Judith Lenart, Treasurer
Judith is an experienced director with a background in business, education and health. She has served on the boards of several companies and charities in Australasia. Judith joined the Board of Fragile X Association in 2014 and has served as both Secretary and Treasurer. She is a registered valuer and has served on the finance committee of CatholicCare Broken Bay, New South Wales. Judith is based in Sydney. Judith was re-appointed to the Board at the AGM on 11 November 2018.
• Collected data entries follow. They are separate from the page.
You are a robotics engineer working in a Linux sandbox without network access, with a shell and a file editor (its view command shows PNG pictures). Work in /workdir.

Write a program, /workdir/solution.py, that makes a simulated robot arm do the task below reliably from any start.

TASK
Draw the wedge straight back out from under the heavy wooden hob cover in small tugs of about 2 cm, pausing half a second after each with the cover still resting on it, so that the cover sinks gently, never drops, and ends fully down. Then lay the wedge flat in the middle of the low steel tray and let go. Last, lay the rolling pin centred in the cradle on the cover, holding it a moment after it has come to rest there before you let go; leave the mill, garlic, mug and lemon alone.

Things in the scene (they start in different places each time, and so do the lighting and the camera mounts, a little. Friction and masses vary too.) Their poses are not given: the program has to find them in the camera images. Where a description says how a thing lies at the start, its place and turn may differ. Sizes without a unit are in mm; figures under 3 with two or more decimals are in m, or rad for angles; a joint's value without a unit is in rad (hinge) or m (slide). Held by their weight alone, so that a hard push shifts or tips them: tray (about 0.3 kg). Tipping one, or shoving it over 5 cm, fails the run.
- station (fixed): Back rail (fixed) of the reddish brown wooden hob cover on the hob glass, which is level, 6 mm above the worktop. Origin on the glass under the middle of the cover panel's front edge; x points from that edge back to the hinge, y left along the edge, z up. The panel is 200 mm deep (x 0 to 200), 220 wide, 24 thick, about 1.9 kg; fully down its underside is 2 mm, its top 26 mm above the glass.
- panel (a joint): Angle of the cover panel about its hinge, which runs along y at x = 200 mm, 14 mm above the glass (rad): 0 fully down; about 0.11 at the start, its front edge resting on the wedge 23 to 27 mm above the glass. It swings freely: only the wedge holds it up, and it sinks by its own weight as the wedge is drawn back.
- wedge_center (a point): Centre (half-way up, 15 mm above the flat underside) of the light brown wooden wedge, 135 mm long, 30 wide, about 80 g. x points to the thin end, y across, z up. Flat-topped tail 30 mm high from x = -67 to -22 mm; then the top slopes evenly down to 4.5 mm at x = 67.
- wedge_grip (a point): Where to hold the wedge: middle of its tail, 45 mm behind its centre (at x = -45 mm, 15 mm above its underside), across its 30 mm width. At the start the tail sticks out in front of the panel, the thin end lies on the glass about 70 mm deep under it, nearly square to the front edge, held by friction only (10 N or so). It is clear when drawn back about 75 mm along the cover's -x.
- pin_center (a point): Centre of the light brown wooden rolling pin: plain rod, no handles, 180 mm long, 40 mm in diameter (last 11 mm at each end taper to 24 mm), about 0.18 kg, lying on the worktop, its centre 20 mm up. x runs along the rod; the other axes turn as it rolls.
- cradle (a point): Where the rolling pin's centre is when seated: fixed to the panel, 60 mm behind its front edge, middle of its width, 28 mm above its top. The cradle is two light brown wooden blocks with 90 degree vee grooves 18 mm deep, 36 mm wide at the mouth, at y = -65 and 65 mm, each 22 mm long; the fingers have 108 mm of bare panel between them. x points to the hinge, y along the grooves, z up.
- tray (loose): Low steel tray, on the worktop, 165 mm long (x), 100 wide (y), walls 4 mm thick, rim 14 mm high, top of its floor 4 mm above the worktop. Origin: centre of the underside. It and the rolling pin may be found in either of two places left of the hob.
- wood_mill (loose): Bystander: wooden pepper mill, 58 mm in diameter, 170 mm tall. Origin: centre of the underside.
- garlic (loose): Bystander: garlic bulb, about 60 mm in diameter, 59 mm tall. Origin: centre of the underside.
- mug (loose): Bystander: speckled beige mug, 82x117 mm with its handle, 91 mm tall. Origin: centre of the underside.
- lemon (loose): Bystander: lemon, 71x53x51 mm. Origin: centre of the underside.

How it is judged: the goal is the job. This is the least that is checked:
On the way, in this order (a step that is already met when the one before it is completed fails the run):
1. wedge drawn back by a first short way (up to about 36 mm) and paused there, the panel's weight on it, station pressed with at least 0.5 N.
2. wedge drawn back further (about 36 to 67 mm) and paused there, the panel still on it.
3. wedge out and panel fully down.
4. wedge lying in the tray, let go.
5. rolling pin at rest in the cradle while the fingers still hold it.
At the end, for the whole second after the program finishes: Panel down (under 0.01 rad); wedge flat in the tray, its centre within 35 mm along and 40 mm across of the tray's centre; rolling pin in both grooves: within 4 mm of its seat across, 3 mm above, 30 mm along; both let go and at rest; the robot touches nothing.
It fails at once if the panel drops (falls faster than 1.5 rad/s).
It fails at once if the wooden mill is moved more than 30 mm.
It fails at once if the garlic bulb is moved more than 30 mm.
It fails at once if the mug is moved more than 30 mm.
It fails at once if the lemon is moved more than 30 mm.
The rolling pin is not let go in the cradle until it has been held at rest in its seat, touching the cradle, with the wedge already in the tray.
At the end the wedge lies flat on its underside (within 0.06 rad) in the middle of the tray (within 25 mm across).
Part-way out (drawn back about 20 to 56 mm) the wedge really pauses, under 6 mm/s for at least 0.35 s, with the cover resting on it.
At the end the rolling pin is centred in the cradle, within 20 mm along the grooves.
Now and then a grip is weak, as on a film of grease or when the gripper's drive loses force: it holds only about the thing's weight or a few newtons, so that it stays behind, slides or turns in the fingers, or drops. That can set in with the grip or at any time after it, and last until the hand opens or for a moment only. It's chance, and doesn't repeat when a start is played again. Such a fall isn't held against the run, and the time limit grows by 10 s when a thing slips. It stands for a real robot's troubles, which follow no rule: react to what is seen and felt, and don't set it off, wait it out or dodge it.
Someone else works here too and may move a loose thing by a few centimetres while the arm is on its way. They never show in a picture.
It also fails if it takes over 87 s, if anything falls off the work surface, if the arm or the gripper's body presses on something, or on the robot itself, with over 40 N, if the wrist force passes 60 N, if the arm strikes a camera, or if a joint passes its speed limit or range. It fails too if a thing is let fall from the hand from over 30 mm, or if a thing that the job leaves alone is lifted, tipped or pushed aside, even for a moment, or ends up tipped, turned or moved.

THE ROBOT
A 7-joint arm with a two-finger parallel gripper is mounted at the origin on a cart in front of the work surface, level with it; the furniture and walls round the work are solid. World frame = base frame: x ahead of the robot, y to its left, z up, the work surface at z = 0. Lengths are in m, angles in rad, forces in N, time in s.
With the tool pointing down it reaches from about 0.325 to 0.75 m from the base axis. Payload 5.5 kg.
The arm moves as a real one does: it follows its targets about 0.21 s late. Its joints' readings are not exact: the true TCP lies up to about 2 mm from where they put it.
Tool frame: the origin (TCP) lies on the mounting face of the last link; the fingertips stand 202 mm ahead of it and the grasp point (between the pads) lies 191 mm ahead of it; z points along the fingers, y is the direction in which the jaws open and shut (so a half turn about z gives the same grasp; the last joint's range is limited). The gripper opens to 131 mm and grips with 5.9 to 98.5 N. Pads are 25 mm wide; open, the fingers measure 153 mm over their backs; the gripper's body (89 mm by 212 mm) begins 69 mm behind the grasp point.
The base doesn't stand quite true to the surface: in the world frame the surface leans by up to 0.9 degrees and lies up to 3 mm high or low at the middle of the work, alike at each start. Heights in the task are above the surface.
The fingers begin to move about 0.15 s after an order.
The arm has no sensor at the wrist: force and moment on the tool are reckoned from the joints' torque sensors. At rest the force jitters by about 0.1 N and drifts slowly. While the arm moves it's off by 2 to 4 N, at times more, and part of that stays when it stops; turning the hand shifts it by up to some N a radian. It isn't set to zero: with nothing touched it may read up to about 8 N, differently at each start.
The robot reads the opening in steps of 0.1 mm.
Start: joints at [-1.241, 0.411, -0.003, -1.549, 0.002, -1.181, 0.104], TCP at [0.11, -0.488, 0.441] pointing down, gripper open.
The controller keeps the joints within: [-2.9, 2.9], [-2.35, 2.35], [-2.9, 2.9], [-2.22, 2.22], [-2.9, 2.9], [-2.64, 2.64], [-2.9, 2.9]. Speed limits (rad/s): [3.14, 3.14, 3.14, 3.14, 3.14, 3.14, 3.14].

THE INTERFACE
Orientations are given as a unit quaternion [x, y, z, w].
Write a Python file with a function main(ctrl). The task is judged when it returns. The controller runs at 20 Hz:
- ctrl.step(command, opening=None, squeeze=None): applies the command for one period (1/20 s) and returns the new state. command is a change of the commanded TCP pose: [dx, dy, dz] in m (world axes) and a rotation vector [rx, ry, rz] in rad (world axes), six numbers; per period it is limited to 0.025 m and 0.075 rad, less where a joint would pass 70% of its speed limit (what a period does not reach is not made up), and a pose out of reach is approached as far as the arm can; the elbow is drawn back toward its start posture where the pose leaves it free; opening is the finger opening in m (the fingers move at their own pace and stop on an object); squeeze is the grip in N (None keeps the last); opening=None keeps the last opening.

Christine Kelleher, Secretary
Christine has been involved with Fragile X Association for nearly twenty years, including serving on the Board and the executive committee several times. She is a mother of three adult children, two of whom have full mutation Fragile X. Christine is passionate about seeing the Association succeed and sharing her knowledge of raising affected children within the Fragile X community. She is based in Sydney. Christine was re-appointed to the Board at the AGM on 11 November 2018.
Graham Hook, Director
Graham’s son James is an adult who has Fragile X syndrome. Graham re-joined the Board in May 2016, having previously served as a director, Vice-President and President. Graham has also served on the board of Duke of Edinburgh Awards, and Life Be In It (NT). He is a current member of the Australian Institute of Company Directors. Graham spent the majority of his career in the Air Force and now serves as a business manager within the Department of Defence. Graham also volunteers with Special Olympics Queensland as a basketball coach for one of the Brisbane teams. In his spare time Graham enjoys gardening, cultural events, catching up with friends or just being with his wife Amanda. He is an amateur artist who enjoys doing landscapes and portraits in oils. Graham is based in Brisbane, and was re-appointed to the Board at the AGM on 11 November 2018.
Katherine Brown, Director
Katherine is English and moved to Australia in 2006 with her husband David. Together they have two children: Samantha is 9 and has not been tested for Fragile X; Andrew is 7 and has Fragile X syndrome. Katherine joined the Board in 2016. She has worked in the finance industry for over 10 years. Before moving to Australia she was supervising a debt recovery team for a stock broker, representing the company in court during disputed claims. Katherine built on her public speaking experience in 2012/13 before returning to the finance industry in a sales role. She has recently taken up running and likes to run for fitness with friends. Katherine is based in Adelaide and has taken part in several organised running events and has used these events to fundraise for Fragile X Association on several occasions. She was re-appointed to the Board at the AGM on 11 November 2018.
Kate McKeand, Director
Kate is a disability advocate and mother of two children who have Fragile X full mutation. She is based in Melbourne and is a director of a consulting organisation that specialises in supporting and empowering participants in the National Disability Insurance Scheme. Kate has represented families of children with disabilities on a number of consumer and advocacy bodies, and has presented at a wide range of forums on inclusion of people with disabilities, disability supports and NDIS. Originally an environmental engineer, Kate has experience working in board and management roles in the not-for-profit, government and consulting sectors. Kate loves yoga and the Australian bush, and is attempting to establish a sensory garden at home with the help of her children and husband Stuart. Kate was appointed to the Board at the AGM on 11 November 2018.
Wayne Pointon, Director
Wayne lives in Busselton, Western Australia with his wife Lisa, their daughter Emma (9) and twin boys Ben & Zak (6). Zak has Fragile X syndrome whilst his siblings are unaffected. Wayne has held several senior positions in the public sector in analytics and investigations, and in enforcement and compliance operations. He currently holds an operational leadership position within the mining industry. Wayne enjoys spending time fishing and camping with his family. Wayne was appointed to the Board at the AGM on 11 November 2018.